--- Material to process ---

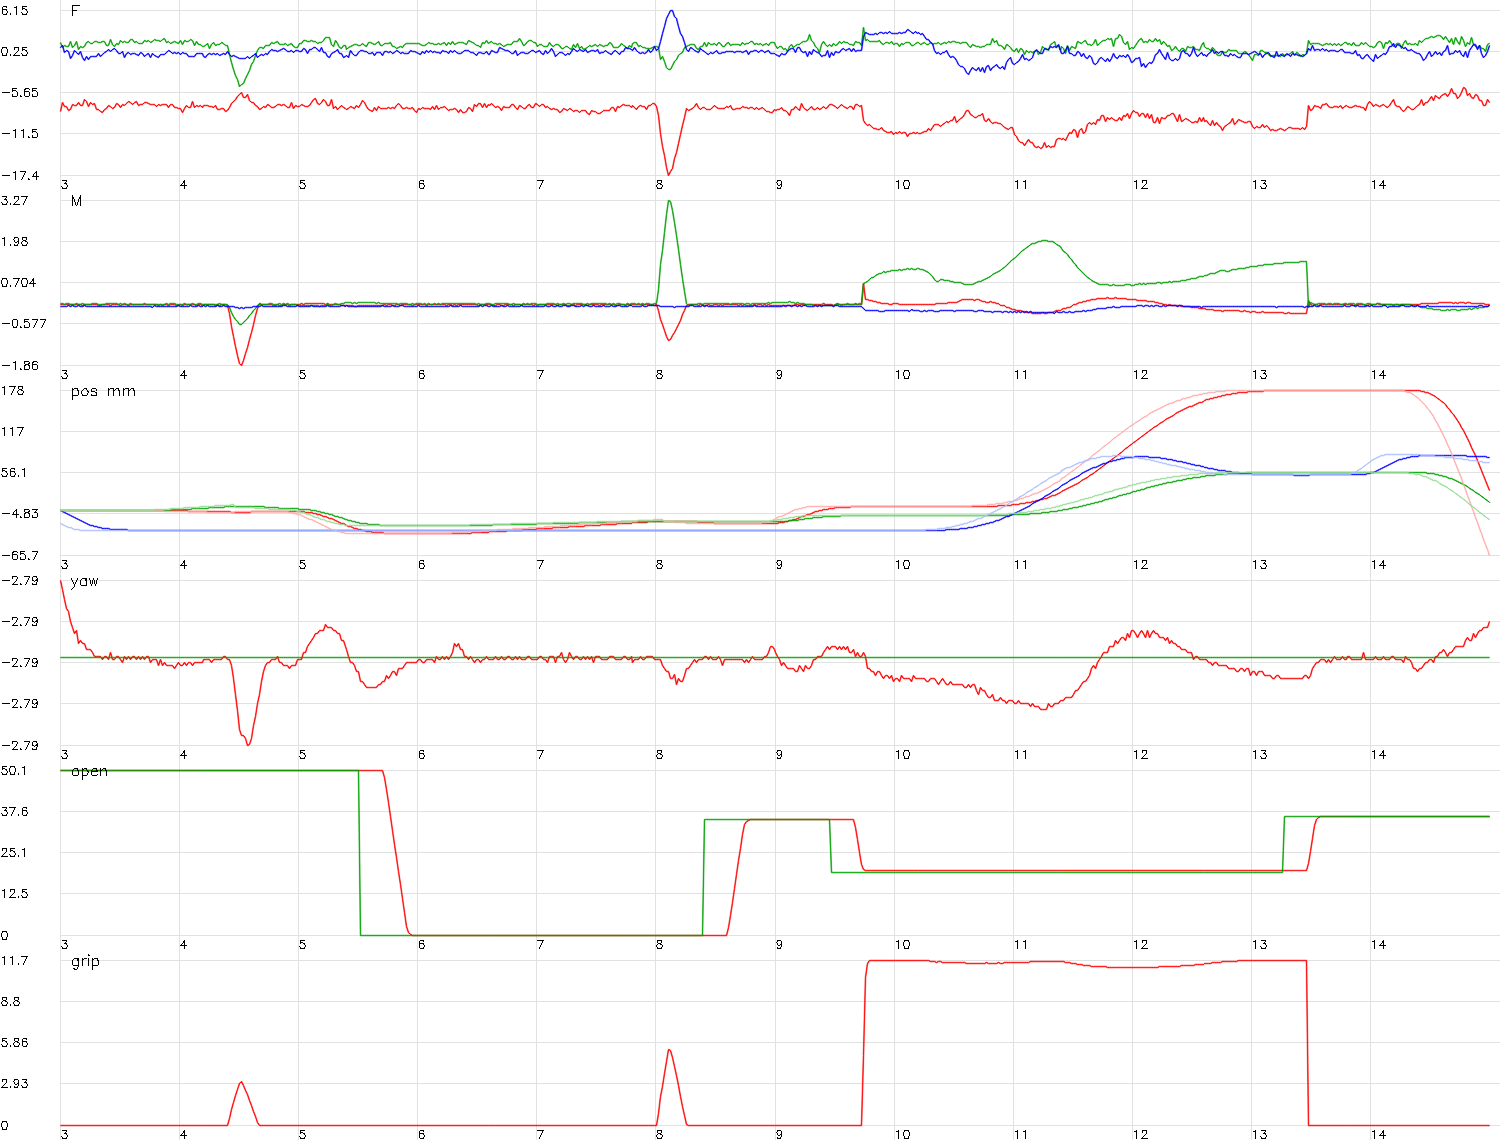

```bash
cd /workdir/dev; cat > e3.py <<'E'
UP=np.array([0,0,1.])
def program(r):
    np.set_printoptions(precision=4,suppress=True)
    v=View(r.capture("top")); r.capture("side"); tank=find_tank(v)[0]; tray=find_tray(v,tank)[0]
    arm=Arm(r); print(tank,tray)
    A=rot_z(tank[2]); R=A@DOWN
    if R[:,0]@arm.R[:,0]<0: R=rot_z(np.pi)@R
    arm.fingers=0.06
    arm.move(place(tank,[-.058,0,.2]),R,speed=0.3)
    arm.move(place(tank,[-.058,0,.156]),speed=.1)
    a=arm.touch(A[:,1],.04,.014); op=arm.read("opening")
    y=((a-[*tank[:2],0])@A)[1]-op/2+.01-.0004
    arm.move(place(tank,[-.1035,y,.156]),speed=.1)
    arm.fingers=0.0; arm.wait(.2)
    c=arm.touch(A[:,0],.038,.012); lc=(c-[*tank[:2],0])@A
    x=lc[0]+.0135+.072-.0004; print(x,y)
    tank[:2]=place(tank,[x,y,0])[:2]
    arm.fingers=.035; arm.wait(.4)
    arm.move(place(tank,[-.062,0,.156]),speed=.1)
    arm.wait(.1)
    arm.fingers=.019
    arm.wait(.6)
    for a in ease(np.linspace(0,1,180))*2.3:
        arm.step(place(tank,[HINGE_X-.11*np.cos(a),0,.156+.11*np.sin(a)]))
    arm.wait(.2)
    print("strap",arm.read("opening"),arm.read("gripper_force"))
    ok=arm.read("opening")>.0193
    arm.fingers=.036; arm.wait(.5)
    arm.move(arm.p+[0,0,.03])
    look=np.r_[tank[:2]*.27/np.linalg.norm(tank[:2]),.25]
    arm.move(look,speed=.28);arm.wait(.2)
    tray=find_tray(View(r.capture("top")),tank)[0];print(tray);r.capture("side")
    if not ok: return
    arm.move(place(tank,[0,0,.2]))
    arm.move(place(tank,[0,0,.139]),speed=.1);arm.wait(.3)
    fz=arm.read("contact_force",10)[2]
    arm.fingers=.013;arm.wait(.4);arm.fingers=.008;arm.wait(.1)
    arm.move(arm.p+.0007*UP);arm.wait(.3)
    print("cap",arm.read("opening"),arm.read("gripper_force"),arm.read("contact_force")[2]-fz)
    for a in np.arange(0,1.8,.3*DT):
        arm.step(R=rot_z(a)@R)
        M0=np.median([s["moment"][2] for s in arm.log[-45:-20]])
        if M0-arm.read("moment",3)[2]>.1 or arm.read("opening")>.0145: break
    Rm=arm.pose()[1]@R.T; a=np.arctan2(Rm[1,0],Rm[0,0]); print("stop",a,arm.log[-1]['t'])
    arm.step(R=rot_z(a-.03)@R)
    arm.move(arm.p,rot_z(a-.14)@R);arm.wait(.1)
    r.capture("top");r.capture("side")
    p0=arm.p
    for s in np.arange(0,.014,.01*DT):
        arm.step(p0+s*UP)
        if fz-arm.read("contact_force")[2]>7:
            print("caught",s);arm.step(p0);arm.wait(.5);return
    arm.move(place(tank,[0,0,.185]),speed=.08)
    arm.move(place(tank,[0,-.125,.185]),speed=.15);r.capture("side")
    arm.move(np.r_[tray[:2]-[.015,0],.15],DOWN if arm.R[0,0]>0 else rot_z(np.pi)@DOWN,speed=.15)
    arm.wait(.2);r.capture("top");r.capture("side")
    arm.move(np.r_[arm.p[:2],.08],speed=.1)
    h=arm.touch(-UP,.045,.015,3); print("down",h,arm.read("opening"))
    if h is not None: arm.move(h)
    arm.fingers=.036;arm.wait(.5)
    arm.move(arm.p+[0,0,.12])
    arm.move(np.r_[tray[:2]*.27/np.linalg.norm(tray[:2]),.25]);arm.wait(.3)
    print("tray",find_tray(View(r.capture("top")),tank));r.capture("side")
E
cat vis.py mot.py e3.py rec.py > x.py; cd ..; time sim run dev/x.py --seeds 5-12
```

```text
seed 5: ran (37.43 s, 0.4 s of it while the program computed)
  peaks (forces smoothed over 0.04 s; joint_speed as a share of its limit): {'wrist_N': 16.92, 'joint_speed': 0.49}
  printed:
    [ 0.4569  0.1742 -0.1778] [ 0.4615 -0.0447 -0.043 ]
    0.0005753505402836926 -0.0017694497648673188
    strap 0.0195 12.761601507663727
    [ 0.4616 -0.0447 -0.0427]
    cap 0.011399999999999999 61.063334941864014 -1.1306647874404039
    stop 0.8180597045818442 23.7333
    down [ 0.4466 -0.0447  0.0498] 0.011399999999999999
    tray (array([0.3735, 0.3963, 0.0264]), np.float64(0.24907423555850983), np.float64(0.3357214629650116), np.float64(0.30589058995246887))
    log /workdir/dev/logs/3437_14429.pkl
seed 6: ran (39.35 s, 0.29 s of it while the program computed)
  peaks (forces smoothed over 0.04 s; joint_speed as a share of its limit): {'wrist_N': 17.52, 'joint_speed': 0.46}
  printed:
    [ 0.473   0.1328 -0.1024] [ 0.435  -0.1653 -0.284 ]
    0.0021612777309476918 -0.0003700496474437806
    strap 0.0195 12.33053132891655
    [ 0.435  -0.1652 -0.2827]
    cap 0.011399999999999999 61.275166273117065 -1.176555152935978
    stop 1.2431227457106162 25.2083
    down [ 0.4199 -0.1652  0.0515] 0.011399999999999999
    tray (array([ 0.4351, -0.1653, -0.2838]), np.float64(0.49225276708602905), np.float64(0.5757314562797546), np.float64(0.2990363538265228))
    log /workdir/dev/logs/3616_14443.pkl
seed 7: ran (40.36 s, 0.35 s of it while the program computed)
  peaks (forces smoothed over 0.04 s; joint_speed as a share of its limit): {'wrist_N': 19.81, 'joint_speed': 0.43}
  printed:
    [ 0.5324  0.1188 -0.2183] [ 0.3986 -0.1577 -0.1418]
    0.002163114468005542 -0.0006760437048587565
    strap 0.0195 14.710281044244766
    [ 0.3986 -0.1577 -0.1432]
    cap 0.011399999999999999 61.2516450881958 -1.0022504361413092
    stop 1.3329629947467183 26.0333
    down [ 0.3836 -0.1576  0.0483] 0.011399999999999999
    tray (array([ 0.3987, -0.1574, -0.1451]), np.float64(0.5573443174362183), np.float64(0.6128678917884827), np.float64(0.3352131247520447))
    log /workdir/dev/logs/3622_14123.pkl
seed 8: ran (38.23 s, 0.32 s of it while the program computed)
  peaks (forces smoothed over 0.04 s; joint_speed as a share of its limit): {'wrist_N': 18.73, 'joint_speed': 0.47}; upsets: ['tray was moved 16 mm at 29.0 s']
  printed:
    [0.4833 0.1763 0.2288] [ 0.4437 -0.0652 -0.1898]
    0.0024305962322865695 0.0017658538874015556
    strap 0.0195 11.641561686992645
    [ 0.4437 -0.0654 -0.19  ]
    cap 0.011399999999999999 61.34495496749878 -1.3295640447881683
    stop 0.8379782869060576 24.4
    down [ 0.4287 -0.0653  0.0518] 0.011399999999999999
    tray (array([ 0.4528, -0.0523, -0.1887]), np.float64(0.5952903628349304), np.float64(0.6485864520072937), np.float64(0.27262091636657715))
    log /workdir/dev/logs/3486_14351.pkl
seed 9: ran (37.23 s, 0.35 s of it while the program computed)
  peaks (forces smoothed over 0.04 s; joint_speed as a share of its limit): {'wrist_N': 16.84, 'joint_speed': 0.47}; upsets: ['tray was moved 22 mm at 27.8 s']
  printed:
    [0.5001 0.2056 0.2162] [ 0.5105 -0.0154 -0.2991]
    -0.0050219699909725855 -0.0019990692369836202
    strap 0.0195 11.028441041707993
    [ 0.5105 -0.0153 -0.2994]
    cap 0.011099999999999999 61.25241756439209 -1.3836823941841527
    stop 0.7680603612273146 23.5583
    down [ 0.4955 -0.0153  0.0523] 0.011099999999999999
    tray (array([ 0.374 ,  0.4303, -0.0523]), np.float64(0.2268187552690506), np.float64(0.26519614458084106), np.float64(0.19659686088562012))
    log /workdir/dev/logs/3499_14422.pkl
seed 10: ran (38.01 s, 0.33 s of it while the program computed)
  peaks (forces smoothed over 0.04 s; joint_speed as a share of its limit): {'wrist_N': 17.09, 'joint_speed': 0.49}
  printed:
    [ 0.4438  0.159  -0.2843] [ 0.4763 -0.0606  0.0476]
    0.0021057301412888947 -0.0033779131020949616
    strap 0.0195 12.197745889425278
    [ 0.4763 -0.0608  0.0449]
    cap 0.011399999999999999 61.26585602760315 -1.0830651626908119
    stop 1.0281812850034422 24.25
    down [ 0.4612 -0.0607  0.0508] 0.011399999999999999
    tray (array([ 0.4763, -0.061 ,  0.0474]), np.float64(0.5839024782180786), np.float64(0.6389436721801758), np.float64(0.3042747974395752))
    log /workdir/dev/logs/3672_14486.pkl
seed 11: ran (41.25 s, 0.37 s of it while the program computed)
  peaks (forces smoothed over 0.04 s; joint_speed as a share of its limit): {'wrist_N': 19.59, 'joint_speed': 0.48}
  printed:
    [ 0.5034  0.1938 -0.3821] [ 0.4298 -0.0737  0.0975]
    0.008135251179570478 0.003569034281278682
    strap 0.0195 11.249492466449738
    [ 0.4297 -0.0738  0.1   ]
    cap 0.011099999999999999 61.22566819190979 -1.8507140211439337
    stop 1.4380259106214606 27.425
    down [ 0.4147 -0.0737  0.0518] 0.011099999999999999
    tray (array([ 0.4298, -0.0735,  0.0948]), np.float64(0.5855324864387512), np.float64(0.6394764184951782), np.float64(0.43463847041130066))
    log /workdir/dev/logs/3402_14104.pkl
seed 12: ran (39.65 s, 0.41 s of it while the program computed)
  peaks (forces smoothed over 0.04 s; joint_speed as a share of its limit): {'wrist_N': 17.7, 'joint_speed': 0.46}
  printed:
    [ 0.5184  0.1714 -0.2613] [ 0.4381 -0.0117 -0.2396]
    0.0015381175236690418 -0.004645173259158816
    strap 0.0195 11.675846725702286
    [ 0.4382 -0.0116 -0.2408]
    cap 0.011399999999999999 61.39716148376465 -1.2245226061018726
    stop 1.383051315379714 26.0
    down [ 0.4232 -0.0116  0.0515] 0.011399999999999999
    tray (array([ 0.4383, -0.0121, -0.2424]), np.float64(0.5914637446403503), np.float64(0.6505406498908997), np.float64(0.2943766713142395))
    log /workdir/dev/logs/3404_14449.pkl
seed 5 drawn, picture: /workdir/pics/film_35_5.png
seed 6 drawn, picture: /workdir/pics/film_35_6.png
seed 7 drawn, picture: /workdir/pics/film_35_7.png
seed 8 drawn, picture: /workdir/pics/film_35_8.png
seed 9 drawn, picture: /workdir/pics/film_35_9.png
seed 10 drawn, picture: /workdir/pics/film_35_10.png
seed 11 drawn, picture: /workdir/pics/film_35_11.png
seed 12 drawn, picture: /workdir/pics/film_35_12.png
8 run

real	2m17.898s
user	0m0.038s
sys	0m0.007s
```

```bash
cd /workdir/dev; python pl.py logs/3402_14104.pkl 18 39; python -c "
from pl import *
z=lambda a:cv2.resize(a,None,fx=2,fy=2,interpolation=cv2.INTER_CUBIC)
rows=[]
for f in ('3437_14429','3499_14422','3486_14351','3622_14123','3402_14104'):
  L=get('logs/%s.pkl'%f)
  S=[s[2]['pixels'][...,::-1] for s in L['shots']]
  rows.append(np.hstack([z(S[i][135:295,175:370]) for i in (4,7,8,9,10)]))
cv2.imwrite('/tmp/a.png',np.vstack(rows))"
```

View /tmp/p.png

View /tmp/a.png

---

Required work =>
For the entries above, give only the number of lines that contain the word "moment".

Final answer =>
2